By Michael O’Neill
Don Maclean started it. In 1971, he released a catchy tune titled American Pie, lamenting the “day the music died.” US Democrats attempted the first im-peach pie of the modern era when they started the process against President Richard Nixon in 1974. That pie was never baked. Nixon resigned before the House could vote. Republicans served Bill Clinton American im-peach pie on December 19, and he became the only American President impeached in the twentieth century. Mr Clinton was lucky. He was Impeached but not convicted. The Senate could not muster the 2/3’s majority vote needed to convict.
Will President Donald Trump be next? The process started on September 24 when Speaker Nancy Pelosi announced the House of Representatives would begin a formal impeachment inquiry into Mr Trump. She accused the President of violating the constitution alleging he used a foreign power to interfere with a political rival.

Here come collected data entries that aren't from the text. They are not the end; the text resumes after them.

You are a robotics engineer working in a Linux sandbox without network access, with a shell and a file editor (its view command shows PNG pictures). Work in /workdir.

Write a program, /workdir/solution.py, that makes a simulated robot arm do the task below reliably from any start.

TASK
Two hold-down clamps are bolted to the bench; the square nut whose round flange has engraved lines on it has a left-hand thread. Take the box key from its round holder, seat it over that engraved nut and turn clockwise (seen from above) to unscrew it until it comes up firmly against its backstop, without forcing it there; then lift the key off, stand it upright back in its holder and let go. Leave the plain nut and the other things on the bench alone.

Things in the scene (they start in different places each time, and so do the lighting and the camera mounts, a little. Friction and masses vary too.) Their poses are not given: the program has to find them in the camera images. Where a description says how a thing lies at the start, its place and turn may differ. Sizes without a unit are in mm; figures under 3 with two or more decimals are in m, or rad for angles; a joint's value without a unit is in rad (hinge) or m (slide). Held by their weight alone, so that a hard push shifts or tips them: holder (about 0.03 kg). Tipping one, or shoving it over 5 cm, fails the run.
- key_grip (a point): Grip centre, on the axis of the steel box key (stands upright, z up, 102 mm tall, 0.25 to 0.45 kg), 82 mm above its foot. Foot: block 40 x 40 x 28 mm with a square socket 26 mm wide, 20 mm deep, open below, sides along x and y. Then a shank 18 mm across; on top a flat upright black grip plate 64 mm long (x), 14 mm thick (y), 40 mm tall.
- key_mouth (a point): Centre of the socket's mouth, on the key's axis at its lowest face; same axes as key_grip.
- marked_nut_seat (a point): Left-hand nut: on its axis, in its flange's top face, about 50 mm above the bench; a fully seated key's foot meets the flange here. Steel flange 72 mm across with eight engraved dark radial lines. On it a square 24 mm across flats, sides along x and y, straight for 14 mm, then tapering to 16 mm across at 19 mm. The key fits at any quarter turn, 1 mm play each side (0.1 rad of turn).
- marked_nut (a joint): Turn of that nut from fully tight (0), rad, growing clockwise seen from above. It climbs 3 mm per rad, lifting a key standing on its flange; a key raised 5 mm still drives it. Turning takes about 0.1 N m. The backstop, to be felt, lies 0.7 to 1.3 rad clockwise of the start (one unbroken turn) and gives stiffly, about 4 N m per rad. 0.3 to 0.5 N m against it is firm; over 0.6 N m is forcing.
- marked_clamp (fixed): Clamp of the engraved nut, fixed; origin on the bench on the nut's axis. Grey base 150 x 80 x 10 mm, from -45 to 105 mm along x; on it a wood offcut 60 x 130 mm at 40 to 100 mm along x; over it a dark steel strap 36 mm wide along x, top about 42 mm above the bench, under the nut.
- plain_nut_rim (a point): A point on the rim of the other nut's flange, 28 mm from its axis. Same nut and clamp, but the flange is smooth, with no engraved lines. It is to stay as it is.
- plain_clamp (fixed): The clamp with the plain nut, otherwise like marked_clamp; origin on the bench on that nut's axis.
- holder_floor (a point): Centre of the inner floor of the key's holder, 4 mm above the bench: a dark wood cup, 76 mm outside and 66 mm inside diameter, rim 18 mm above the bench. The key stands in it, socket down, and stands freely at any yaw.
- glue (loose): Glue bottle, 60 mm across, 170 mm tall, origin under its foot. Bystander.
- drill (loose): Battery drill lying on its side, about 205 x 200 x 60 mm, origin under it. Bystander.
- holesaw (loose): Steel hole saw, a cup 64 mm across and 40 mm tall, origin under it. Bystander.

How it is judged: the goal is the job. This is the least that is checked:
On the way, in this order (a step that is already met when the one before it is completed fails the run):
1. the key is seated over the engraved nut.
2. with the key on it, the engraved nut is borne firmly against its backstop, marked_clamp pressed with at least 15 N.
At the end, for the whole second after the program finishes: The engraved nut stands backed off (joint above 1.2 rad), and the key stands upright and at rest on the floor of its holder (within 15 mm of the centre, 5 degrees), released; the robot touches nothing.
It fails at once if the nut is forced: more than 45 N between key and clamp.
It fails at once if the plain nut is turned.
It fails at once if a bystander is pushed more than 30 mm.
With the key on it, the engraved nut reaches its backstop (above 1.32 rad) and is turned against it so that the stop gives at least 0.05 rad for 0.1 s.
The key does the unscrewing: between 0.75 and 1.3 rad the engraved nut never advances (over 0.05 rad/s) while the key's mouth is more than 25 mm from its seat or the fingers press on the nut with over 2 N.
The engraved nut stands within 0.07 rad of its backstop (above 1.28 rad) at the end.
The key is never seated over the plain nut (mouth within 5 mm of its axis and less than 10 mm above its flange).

The news wasn’t a total shock to financial markets as there had been a lot of speculation ahead of the announcement. Still, Wall Street equity indices tanked, the US dollar plunged, and Treasury yields sank. Twenty-four hours later, to paraphrase Paul McCartney, “all those troubles seemed so far away. No one believes in yesterday.” Markets fully reversed the previous day’s moves.
US/China trade tensions may be starting to dissipate. President Trump deftly shifted market focus from the Democrat’s political maneuvering to prospects for improved global trade. He announced an initial trade agreement with Japan, saying it will open markets to $7.0 billion in US products. The Office of the US Trade Representative Fact Sheet noted “the agreement will eliminate or lower tariffs for certain US agricultural products. For other agricultural goods, Japan will provide preferential U.S.-specific quotas.”
Trump also hinted that a trade deal with China could happen “sooner than people think.” Both sides will meet in Washington in early October.
The FX market reaction to Trump’s trade comments demonstrates that volatility from negative US political headlines is short-lived. Traders prefer quantifiable economic data, central bank policy insight, and currently, verifiable US/China trade talk progress.
That is not the case in the UK. Data be damned. Politics and Brexit are the only game in town and with good reason. GBPUSD is vulnerable to a significant move, whatever the Brexit outcome. GBPUSD rallied on September 24, after the UK Supreme Court ruled that Boris Johnson’s proroguing of parliament was illegal. At the time, traders believed the ruling reduced the risk of the UK leaving the EU without a deal. MP’s have passed a bill which forces the government to seek an extension to the October 31 deadline. However, a “no-deal Brexit” is still a risk. The British need unanimous approval from the 27 EU nations for an extension and more than a few countries are tired of the drama. GBPUSD fully reversed the post-court ruling rally.
FX markets are heading into the final quarter of 2019. The Canadian dollar is the best performing major G-10 currency, this year, despite all the global turmoil. The Japanese yen is the only other major currency to rise, benefitting from its status as a safe-haven. The New Zealand dollar is the worst-performing currency followed by the Euro and Australian dollar. The Loonies outperformance is easily explained. The Bank of Canada has not cut interest rates. The others have. The Reserve Bank of New Zealand lowered its overnight rate by 0.75% and its Australian counterpart trimmed rates by 0.50%. (They could cut again, next week) The European Central Bank (ECB) cut their benchmark deposit rate deeper into negative territory and embarked on a new round of quantitative easing.
Chart: Change in US dollar vs major currencies-year-to-date
Source: Saxo Bank/IFXA
The Bank of Canada may continue to stand pat, thanks to upside surprises to some recent economic data. Also, core inflation sits at the BoC target of 2.0%, nationwide housing prices have stabilized, and consumer sentiment is still at elevated levels. On September 4, the BoC said, “Canada’s economy is operating close to potential and inflation is on target.” They admitted “trade uncertainties” were taking a toll on the domestic economy. Those trade uncertainties have diminished in the past few days, which reduces the BoC incentive for lower rates. Continued US and China progress on the trade front, will support a steady BoC policy outlook. That suggests continued Canadian dollar outperformance, at least against the commodity bloc currencies.
The US stock market continues to flirt with record highs, although fears of a looming recession waft through markets. The US dollar is rising against the currencies where the central bank has cut interest rates. Treasury yields are plumbing their lows. Oil prices gave up their gains after the drone strike on Saudi Arabian oilfields, but the risk of open warfare against Iran, is underpinning prices.
Year-end is fast approaching. The Dow Jones Industrial Average is up 15.4% year-to-date. The US dollar has solid results against five of the seven-major G-10 currencies. Bond, oil, and gold prices have healthy gains. Soon, traders will be looking to lock in those profits for year-end. Wall Street traders are well-aware of the nasty surprises that have often occurred in the last quarter.
American Democrats will be singing “American Im-peach Pie” even as “good ole boys” book profits while “drinking whiskey and rye.”